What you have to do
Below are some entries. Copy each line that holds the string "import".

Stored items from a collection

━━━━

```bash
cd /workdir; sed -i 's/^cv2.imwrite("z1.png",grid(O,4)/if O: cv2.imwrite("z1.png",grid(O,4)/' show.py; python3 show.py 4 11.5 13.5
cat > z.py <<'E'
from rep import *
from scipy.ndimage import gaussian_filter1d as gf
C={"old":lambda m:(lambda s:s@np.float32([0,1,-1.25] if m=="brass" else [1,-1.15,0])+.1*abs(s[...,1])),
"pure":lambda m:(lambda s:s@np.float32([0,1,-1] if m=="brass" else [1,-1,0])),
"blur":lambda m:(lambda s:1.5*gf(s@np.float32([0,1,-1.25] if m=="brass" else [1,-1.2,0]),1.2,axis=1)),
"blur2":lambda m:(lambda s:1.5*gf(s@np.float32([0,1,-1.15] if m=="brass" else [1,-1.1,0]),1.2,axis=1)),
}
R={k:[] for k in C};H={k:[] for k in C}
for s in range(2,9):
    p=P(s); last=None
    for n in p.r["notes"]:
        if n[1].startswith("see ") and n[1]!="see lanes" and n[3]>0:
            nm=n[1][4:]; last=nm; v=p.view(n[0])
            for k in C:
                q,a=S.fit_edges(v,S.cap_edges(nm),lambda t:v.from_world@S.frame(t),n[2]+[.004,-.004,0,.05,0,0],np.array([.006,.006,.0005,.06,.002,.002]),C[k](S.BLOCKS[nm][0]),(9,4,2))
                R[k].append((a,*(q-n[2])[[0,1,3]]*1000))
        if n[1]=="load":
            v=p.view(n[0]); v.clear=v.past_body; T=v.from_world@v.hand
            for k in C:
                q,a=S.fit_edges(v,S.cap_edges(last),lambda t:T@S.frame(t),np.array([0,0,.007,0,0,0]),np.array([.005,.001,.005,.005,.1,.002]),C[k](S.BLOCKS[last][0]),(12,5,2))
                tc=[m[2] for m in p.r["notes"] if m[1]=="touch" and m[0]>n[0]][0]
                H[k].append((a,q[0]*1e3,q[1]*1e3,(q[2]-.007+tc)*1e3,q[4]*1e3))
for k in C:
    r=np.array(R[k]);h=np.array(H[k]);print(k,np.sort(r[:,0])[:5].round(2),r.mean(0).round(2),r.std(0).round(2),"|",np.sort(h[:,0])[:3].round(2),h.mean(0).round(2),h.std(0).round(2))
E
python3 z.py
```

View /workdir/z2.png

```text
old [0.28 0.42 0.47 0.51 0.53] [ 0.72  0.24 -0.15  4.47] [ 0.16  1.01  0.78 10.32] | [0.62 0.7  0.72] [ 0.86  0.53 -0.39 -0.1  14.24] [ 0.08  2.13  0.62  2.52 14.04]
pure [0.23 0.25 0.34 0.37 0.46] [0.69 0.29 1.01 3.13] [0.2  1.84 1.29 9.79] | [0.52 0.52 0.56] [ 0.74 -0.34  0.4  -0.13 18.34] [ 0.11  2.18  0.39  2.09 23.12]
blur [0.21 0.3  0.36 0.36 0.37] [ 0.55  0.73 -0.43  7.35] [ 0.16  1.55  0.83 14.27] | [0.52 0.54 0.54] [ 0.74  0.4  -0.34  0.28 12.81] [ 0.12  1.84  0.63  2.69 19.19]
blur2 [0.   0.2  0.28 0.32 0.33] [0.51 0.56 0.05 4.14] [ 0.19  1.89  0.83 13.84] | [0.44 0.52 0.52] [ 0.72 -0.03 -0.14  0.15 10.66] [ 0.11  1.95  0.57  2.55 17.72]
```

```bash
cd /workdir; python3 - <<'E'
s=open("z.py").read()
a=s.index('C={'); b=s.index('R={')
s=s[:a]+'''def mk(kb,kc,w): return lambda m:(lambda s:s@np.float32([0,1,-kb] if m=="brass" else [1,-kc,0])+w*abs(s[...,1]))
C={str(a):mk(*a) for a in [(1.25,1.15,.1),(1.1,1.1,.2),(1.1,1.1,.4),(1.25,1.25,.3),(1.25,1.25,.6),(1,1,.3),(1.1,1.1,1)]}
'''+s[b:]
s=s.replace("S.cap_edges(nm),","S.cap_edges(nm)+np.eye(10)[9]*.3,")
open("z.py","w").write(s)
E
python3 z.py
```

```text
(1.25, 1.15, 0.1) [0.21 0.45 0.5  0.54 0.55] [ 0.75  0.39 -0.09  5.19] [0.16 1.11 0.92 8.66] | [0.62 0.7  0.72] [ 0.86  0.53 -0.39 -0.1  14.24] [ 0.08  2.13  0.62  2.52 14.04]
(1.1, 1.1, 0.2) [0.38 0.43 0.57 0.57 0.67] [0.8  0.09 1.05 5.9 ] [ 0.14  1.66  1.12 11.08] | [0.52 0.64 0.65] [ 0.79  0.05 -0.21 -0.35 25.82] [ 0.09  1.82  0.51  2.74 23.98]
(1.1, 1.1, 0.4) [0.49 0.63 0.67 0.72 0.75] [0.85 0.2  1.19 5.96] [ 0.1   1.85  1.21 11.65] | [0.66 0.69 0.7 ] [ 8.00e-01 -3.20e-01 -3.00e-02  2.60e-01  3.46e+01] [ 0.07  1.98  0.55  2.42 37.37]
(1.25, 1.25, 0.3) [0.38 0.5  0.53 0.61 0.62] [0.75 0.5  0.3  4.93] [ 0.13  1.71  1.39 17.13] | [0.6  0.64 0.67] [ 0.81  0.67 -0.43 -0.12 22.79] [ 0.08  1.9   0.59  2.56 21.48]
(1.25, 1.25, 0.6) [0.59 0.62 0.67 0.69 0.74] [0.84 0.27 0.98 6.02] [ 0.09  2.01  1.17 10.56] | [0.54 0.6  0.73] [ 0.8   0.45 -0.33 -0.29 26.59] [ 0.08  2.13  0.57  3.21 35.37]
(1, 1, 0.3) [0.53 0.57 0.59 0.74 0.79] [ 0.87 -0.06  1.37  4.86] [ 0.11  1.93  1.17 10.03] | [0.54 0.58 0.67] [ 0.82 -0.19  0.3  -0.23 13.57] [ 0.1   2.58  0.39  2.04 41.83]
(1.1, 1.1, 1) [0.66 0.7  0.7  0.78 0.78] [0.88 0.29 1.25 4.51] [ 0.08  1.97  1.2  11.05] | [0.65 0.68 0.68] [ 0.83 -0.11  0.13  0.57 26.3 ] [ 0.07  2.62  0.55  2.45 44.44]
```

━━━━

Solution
from rep import *
from scipy.ndimage import gaussian_filter1d as gf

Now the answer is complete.